Extended Data Table 1. Testing sequencing saturation.
Several single-cell libraries were massively re-sequenced. a, Shown are the numbers of read-pairs in the original and re-sequenced runs, the number of fend-pairs in the original one, the number of fend-pairs when combining the sequences of the two runs, and the addition to fend-pairs the re-sequencing contributed. %valid non-amplified are the percentages of singly covered fend-pairs in the original sample that were supported by more read-pairs in the re-sequenced one. These fend-pairs were discarded as potential spurious pairs in the original run, but proved by the re-sequencing to be valid pairs. This gives a sense of the fraction of valid pairs we discard when removing the read-pairs suspected to be sequencing pairing errors. b, Shown are fend-pair coverage contingency tables of the original and the re-sequenced runs for the five single-cells.
Extended Data Table 2. Testing inter-cellular spurious ligations.

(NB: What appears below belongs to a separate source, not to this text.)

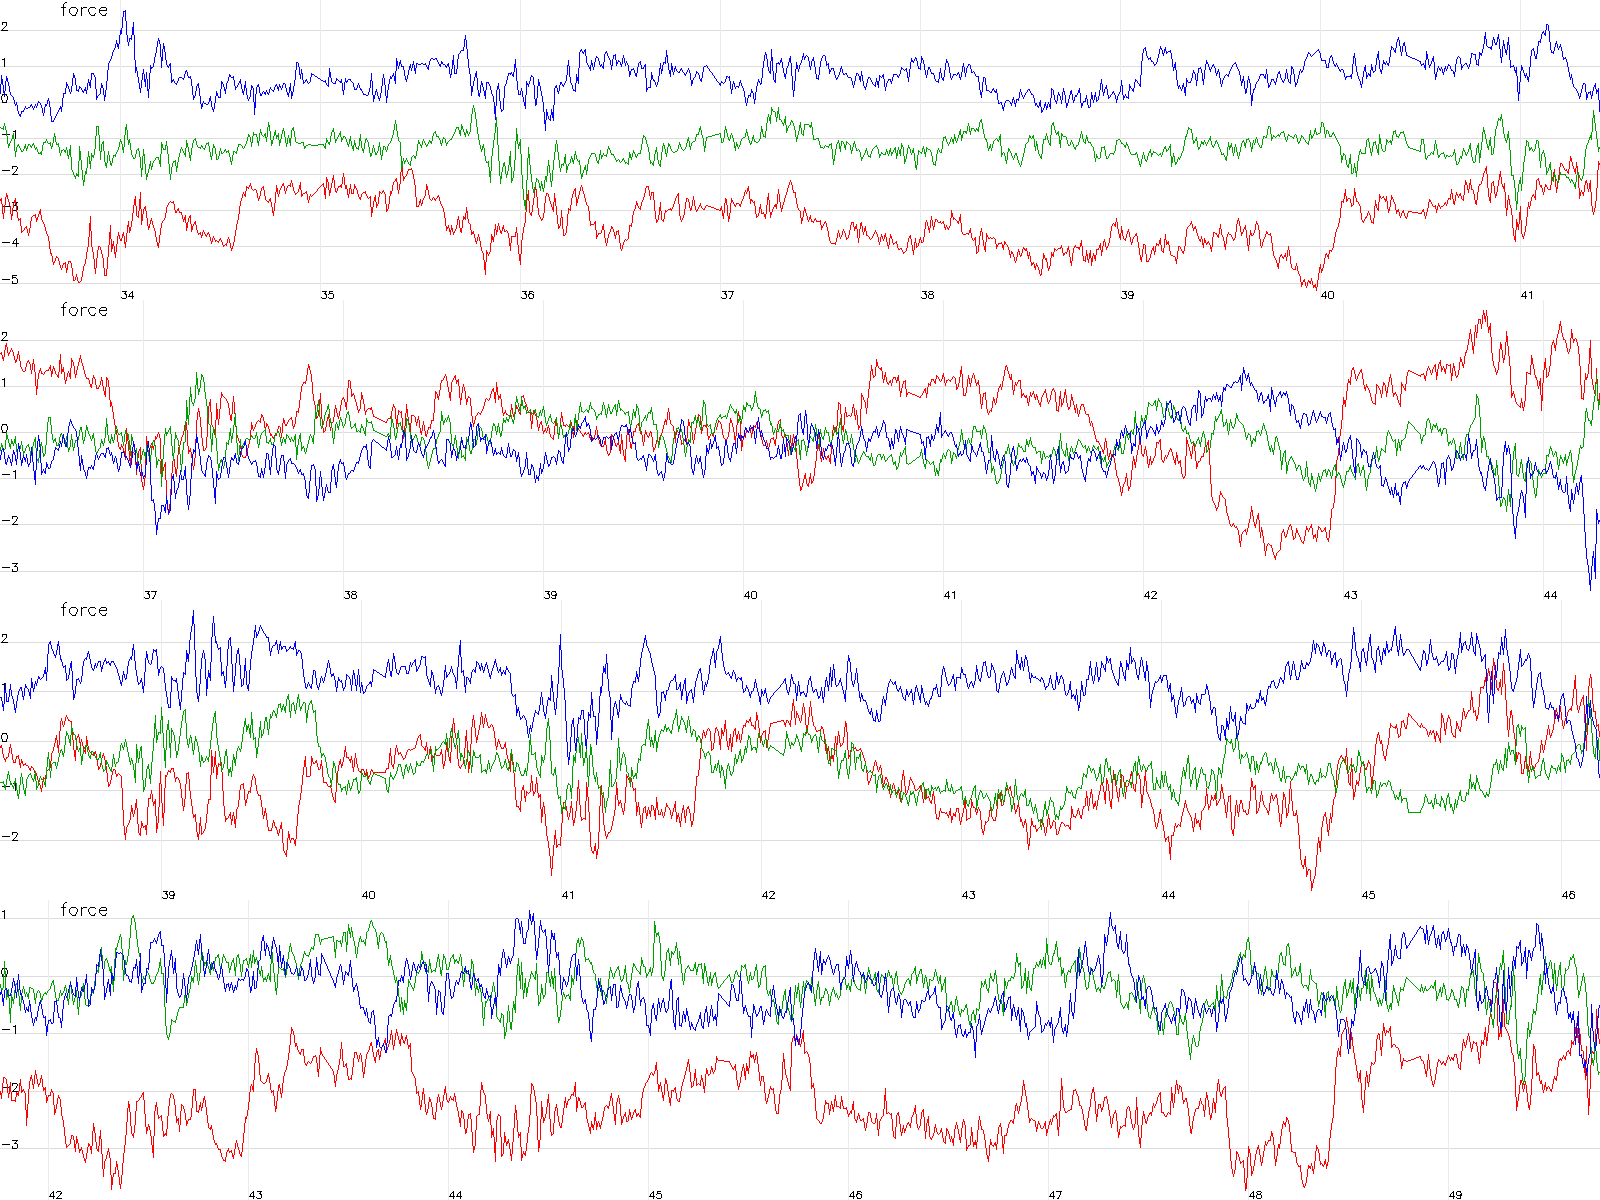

Mouse and human nuclei or single cell Hi-C samples were mixed in different stages of the experiment (group A, before fixation; group B, before library construction [so all the mouse and human samples in each library have the same identification tag]; group C, before library amplification [so mouse and human samples in each library have different identification tags]). We created single cell (for group A) or human/mouse two cell (for groups B and C) Hi-C libraries and analysed them. The table shows the percentages of the three possible read-pairs: mouse-mouse (mm9-mm9), human-human (hg18-hg18) and human-mouse (hg18-mm9). The expected pair type in each library is marked in blue. Mean percentage of unexpected read-pairs per lane are also shown. For group A, we selected mouse cells based on morphology.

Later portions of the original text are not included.